Lesson Plan

Lesson Plan
Grade: Date: 25/02/2026
Subject: Computer Science
Lesson Topic: Show understanding of how a text file, bitmap image, vector graphic and sound file can be compressed
Learning Objective/s:
  • Describe the difference between lossless and lossy compression and give typical examples for text, images, vectors and audio.
  • Explain how redundancy is exploited in each file type (e.g., character frequency, pixel similarity, geometric description, audio prediction).
  • Apply basic steps of Huffman coding, JPEG DCT, and MP3 psycho‑acoustic compression to simple data.
  • Calculate compression ratio and average bits per symbol for provided examples.
  • Compare the effectiveness of different compression methods across the four media types.
Materials Needed:
  • Projector and screen
  • Whiteboard and markers
  • Laptop with demo software (ZIP, PNG, JPEG, FLAC/MP3)

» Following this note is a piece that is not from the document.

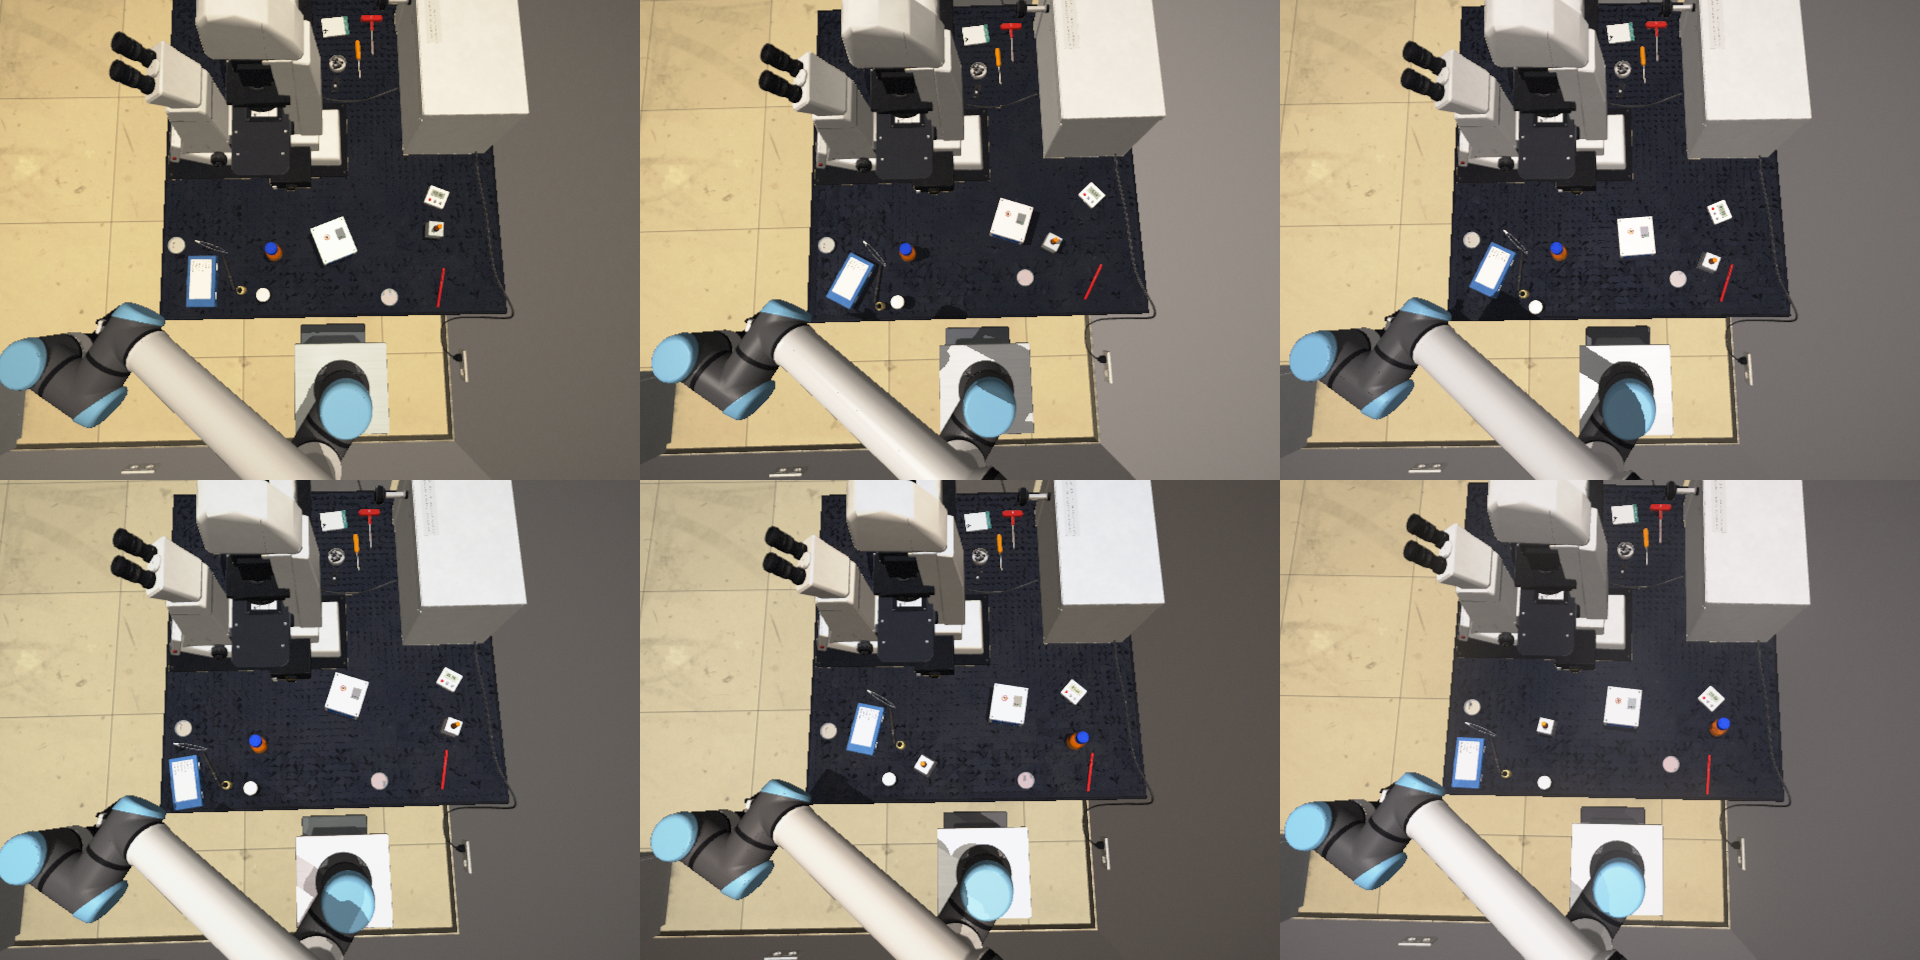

  • Handouts summarising algorithms and sample data
  • Sample files: plain‑text, bitmap PNG, SVG, WAV
  • Worksheets for compression‑ratio calculations
Introduction:

Begin with a quick poll: “What happens when you email a photo versus a document?” Use the responses to highlight why file size matters. Review briefly how data is stored (bits, bytes) and set the success criteria: students will be able to explain and compare compression techniques for four media types.

Lesson Structure:
  1. Do‑Now (5'): Students calculate the size of a 100‑character ASCII file and discuss obvious redundancies.
  2. Mini‑lecture (10'): Overview of lossless vs. lossy concepts with real‑world examples.

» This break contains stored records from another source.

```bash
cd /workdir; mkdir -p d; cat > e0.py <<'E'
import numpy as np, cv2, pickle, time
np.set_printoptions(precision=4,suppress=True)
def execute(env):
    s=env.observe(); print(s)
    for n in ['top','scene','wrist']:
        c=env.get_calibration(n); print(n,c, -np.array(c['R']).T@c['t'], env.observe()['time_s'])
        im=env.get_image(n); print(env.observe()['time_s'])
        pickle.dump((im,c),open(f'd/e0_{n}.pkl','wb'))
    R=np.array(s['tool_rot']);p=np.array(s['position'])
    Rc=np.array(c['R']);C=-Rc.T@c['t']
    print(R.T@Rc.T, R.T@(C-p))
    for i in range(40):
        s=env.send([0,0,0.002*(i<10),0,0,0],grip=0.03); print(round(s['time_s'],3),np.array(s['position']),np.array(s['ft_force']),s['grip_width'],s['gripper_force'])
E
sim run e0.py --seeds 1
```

  3. Guided practice (15'): Demonstrate Huffman coding on a short text, then have pupils complete a worksheet on building the tree.

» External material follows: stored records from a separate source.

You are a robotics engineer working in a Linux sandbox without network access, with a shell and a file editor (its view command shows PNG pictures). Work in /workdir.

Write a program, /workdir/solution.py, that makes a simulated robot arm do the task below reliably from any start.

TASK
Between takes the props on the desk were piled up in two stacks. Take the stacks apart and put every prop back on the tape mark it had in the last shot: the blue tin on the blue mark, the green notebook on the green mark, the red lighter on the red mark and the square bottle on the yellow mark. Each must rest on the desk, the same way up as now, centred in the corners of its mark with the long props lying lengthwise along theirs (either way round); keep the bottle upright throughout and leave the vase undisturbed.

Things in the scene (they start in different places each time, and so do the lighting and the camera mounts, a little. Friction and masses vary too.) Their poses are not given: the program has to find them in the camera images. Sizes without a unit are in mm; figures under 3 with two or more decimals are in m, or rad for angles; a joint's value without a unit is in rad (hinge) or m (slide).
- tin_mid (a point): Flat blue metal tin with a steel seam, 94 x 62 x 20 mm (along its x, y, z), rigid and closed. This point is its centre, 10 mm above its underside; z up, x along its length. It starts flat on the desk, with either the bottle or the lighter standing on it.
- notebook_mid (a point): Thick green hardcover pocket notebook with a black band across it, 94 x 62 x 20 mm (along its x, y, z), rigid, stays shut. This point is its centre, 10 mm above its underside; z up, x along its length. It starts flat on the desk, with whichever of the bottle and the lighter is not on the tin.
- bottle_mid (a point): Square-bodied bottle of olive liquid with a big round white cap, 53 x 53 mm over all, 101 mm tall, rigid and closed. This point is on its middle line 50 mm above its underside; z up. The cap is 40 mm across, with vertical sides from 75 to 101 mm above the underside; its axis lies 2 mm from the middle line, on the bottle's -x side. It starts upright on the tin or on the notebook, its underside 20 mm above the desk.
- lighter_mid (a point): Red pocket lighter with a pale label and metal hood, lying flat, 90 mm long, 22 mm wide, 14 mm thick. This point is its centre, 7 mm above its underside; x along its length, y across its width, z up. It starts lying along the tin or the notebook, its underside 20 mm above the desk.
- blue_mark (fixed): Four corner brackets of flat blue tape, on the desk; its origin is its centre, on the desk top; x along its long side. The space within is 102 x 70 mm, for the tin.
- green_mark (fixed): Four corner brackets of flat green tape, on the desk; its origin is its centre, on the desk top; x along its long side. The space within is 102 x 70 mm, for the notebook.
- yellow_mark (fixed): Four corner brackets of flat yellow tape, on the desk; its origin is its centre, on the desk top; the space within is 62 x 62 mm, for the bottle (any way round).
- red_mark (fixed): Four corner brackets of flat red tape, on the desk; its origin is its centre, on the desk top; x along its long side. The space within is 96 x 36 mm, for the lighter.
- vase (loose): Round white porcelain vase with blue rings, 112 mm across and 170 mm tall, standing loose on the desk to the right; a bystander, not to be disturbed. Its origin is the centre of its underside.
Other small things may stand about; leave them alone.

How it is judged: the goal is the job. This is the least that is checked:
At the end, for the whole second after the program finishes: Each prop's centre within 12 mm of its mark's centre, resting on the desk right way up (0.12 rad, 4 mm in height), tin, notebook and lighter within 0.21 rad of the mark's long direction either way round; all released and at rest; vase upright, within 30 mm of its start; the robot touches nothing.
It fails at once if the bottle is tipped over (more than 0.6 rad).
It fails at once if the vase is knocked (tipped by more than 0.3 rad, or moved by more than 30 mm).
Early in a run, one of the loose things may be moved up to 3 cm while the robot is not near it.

  4. Interactive demo (12'): Show JPEG compression steps on a sample image; students identify each stage on a flowchart.
  5. Vector & audio focus (10'): Quick walkthrough of SVG‑GZIP and MP3 psycho‑acoustic model using visual aids.
  6. Comparison activity (8'): In groups, fill a table comparing compression ratio, lossiness, and typical use for each file type.
  7. Check for understanding (5'): Exit‑ticket – “State one key idea that makes lossless compression possible for text and one for audio.”
Conclusion:

Recap the main ideas: redundancy exploitation, lossless vs. lossy, and how different media lend themselves to specific techniques. Collect exit‑tickets and clarify any misconceptions. Assign homework: students compress a personal file using a free tool and report the ratio and whether any quality loss is noticeable.